H-frame and U-frame open-baffle woofers    

The electrical circuit diagram below models the essential acoustic parameters of the H-frame. Reducing the length of the left transmission line to zero (T1 => 0) and increasing the length of the right transmission line to d2 = L, such that T2 = L/c, leads to the U-frame.

The front and rear voltages are shown below for the case that L = 0.6 m, (24"), the transmission line or waveguide impedance Zw = 1000, and the impedance seen out the open end is Rr = 400.

Addition of the front and rear outputs for distant observation points at different angles a yields magnitude and phase of the radiated signal.
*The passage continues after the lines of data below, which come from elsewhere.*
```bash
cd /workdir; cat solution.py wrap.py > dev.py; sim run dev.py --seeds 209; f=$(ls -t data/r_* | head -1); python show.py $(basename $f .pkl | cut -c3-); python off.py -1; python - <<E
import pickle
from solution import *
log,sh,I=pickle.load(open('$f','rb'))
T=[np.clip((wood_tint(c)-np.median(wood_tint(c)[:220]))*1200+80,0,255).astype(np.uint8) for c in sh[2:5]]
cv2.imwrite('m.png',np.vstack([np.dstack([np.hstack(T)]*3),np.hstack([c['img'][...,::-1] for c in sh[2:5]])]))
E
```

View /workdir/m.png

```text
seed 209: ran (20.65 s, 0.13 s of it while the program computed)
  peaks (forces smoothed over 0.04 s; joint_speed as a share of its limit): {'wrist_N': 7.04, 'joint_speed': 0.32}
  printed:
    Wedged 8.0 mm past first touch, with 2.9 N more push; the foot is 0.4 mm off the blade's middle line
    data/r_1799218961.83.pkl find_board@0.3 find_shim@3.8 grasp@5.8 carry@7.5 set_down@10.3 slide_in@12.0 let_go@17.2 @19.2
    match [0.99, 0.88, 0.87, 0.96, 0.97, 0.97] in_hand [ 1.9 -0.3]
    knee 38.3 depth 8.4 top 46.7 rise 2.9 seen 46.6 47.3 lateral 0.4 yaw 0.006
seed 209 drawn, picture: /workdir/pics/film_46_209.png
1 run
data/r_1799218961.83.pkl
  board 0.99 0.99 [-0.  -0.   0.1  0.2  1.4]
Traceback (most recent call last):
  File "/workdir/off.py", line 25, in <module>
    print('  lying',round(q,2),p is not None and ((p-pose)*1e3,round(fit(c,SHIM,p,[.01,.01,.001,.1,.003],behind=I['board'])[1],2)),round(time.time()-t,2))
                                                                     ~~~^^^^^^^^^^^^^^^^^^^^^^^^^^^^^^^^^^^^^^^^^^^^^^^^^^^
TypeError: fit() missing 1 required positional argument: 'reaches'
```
Added to the graphs below are magnitude and phase of the H-frame at zero degree for comparison purpose. At low frequencies the U-frame analyzed has 3.6 dB higher output on-axis than the H-frame. At 1800 off-axis the output is about 9 dB down. The phase shift of the U-frame radiation is -900 on-axis and +900 degrees towards the rear of the frame, relative to the source. Magnitude and phase are quite frequency dependent as the resonance frequency is approached.

The polar diagram (3) has been sketched for different frequencies using the magnitude graph above. It indicates somewhat unidirectional radiation, whereas the H-frame is bidirectional (1).
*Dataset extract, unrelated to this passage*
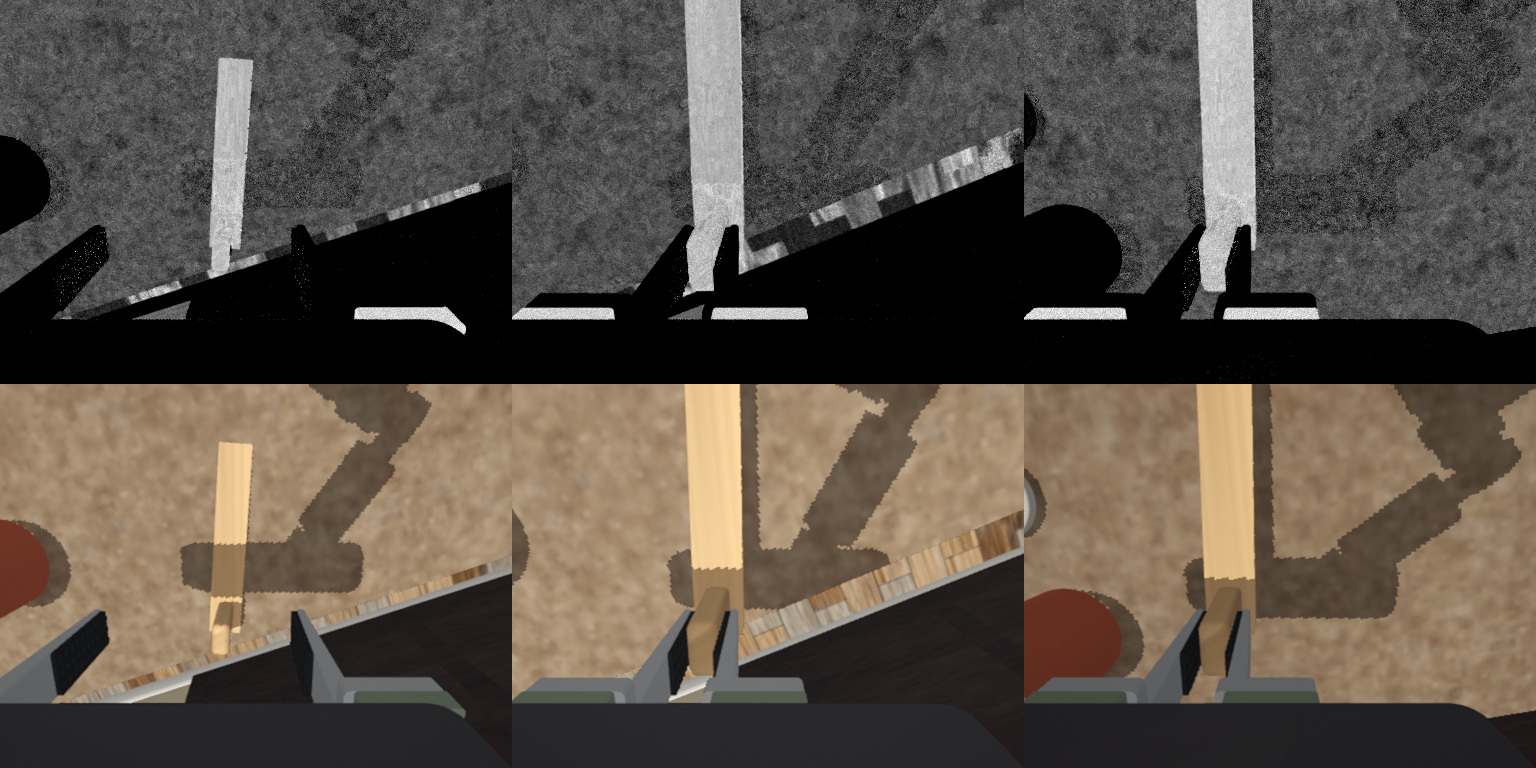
The introduction of losses in the U-frame opening in the form of an acoustic flow resistor RF tends to give the polar diagram a more uniform appearance (4). With RF + Rr = Zw = 1000 the waveguide is terminated and exhibits no resonance. The rear output voltage, VR, has almost the same magnitude as VF. Magnitude and phase of the radiated signal for this case are shown below. Graph (4) is drawn from these data.

I have seen before an oversimplified analysis of the U-frame and H-frame. While it works for the H-frame due to the complete symmetry of the structure and the resulting cancellation of effects from both waveguide openings, it leads to incorrect answers for the U-frame. The implied assumption in this analysis is that there is no change in impedances. It is as if the waveguide continued in front and rear all the way to each observation point and only the length of the front and the rear waveguide changes as a function of the angle a. In the electrical circuit model this corresponds to setting Rr = Zw = 1000. There is no resonance anymore, VF = VR, the two voltages only differing by 1800 in phase. The resulting "radiated" magnitude and phase for different angle a are shown below and the corresponding H-frame on-axis response for comparison.

The polar diagram in this flawed analysis is a cardioid (5) with 6 dB higher output than the H-frame on axis.

If on the other hand the radiation resistance is assumed to be even less than the value 400 of the previous examples and set to Rr = 100, then the polar diagram (6) of the U-frame tends more towards that of the dipole at low frequencies. The lower value for Rr would be indicated by a 14 dB resonance peak in the rear opening of the U-frame.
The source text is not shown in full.